Georgios Kalafatakis Γιώργος Καλαφατάκης

Personal information
- Born: November 9, 1958 (age 66) Chania, Greece
- Nationality: Greek
- Position: Head coach
- Coaching career: 1984–present

Career history

As a player:
- 0: Ampelokipoi
- 0: Ionikos Nikaias
- 0: Apollon Nea Smyrni

As a coach:
- 1984–1985: Ampelokipoi
- 1985–1987: Estia Filias
- 1987–1991: Ampelokipoi
- 1991–1992: Panelefsiniakos
- 1994–1995: Ampelokipoi
- 1995–1998: Irakleio
- 1998–1999: AEK
- 1999–2000: Dafni
- 2000–2001: Apollon Patras
- 2001–2002: Ionikos NF
- 2002–2004: Panionios
- 2005: Ilysiakos
- 2005–2006: Makedonikos
- 2006–2007: Panellinios
- 2008: AEL
- 2008–2009: PAOK
- 2009–2010: Olympia Larissa
- 2011: Iraklis Thessaloniki
- 2011–2013: KAOD
- 2013: Ikaros Chalkidas
- 2014: Rethymno
- 2015: Keravnos Strovolos
- 2016: Ethnikos Piraeus
- 2017: Panionios
- 2019: Ionikos Nikaias

= Georgios Kalafatakis =

Greek basketball player and coach

Georgios Kalafatakis (alternate spelling: Giorgos) (born November 9, 1958; Γιώργος Καλαφατάκης) is a Greek professional basketball coach and a retired professional basketball player.

==Playing career==
Kalafatakis played club basketball with the Greek clubs Ampelokipoi, Ionikos Nikaias, and Apollon Nea Smyrni. He became the first Greek player to ever make a 3 point shot in an official game, while he was a member of Ionikos Nikaias. He became the first Greek player to make a 3 pointer in an official game, in a 74–77 loss against the Israeli Super League club Hapoel Haifa, in a 1984–85 FIBA Korać Cup game.

==Coaching career==
Kalafatakis began his coaching career in the 1984–85 season, in the Greek minors, with Ampelokipoi. He eventually led Ampelokipoi to be promoted to the top-tier level Greek Basket League, after five consecutive promotions. In 1995, he became the head coach of the Greek club Irakleio Crete.
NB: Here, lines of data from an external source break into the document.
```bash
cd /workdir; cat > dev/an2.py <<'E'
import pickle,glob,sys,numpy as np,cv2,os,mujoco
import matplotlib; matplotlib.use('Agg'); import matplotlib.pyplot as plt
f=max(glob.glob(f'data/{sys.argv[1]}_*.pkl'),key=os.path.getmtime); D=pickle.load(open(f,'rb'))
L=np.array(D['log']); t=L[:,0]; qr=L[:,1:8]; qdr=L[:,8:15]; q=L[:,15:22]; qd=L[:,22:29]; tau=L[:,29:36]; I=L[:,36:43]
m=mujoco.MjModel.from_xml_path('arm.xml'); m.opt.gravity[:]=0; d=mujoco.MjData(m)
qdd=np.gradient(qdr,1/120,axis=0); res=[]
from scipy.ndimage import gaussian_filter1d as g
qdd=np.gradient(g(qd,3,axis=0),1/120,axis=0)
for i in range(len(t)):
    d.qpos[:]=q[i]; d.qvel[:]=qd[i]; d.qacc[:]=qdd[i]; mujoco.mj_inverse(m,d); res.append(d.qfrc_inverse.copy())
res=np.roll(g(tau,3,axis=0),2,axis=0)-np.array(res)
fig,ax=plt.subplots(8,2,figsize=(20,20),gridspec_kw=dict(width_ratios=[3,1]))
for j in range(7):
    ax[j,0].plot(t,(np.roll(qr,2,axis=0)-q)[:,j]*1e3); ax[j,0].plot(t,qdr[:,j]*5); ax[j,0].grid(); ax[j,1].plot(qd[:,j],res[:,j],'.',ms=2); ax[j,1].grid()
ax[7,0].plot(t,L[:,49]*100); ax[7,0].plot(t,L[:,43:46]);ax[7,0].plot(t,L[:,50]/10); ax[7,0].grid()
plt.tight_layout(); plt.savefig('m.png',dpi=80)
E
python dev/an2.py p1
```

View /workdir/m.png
In the 1998–99 season, he became Greek club AEK Athens' head coach, and with the club, he coached in the European-wide 2nd-tier level FIBA Saporta Cup. He also coached various other Greek clubs, some of which include: Apollon Patras, Panionios, Panellinios, where he coached in the 2nd-tier level EuroCup's 2007–08 season, PAOK, and Iraklis. He also coached the Cypriot club Keravnos Strovolos.

==Personal life==
Kalafatakis is married to Renia Stavrakopoulou, who is the sister of the former Greek professional basketball player, Tzanis Stavrakopoulos. The couple's daughter, Angeliki, is a volleyball player.